Unter Berücksichtigung der zuvor formulierten Maßstäbe liegt eine eigenständige medizinische Indikation für den Einsatz des Femtosekundenlasers vor. Denn nach den überzeugenden Ausführungen des Sachverständigen … ist der Einsatz des Femtosekundenlasers der klassischen Katarakt-​Operation in vielen Punkten überlegen, da mit ihm eine Lösung bzw. Reduktion intra- und postoperativer Komplikationen sowie relevanter medizinischer Probleme angestrebt wird. Zu nennen sind hier nach den Ausführungen des Sachverständigen eine Verringerung der intraoperativen Schädigung der Hornhautendothelzellen, eine 'signifikante Verminderung der postoperativen Hornhautverkrümmung, eine bessere Zentrierung der Intraokularlinse, der Verringerung des Risikos von intraoperativen Verletzungen des Auges und der Verringerung postoperativer Entzündungen und. Reizzustände. Insoweit verschafft der Einsatz des Femtosekundenlasers einen relevanten medizinischen Vorteil für den jeweiligen Patienten, womit konstatiert werden kann, dass der Einsatz des Femtosekundenlasers objektiv imstande ist, eine Krankheit zu lindern bzw. einer anderen Erkrankung vorzubeugen. Infolgedessen ist eine eigenständige medizinische Indikation unzweifelhaft zu bejahen. Ein Verstoß gegen das Zielleistungsprinzip ist angesichts der vorstehenden Erwägungen eben nicht festzustellen, zumal nicht lediglich der händische Schnitt ersetzt wird, sondern eigenständige weitergehende Behandlungserfolge erzielt und Komplikationen vermieden werden.

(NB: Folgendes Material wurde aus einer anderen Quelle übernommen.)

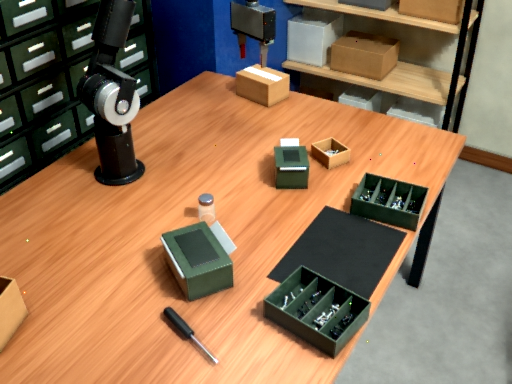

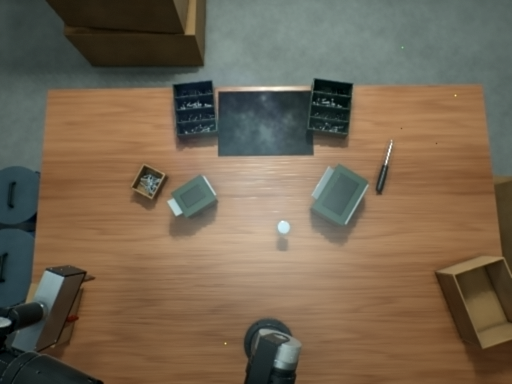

Zudem handelt es sich nach den Feststellungen des Sachverständigen bei dem Einsatz des Femtosekundenlasers um eine der von Katalogziffer 5855 erfassten ärztlichen Leistung vergleichbaren Leistung. Eine den Femtosekundenlaser betreffende Gebührennummer existiert nicht. Die analoge Anwendung der Ziffer 5855 GOÄ ermöglicht es, die aufgetretene Lücke zu schließen. Diese Analoge steht nach den Ausführungen des Sachverständigen in Kongruenz bzw. stellt eine konsequente Fortführung der durch den Gebührenordnungsausschuss der Bundesärztekammer beschlossenen Analogie für die Laseranwendung im Rahmen der LASIK dar.

Bezüglich des Steigerungssatzes zu Ziffer 5855 GOÄ führt der Sachverständige weiter aus, dass seiner Auffassung lediglich eine Steigerung von 1,8 in Betracht kommt.

Im Hinblick auf die Abrechnung der OCT durch die Ziffer 406 führt der Sachverständige aus, dass die Ziffer 406 neben der Ziffer 424 als Zuschlag berechnet werden kann.

Die Ausführungen des Sachverständigen haben das Gericht überzeugt. Dieser hat den Akteninhalt sorgfältig ausgewertet, ist von zutreffenden Anknüpfungstatsachen ausgegangen und hat seine Ausführungen schlüssig und folgerichtig begründet. Aufgekommene Einwendungen hat er nachvollziehbar entkräftet.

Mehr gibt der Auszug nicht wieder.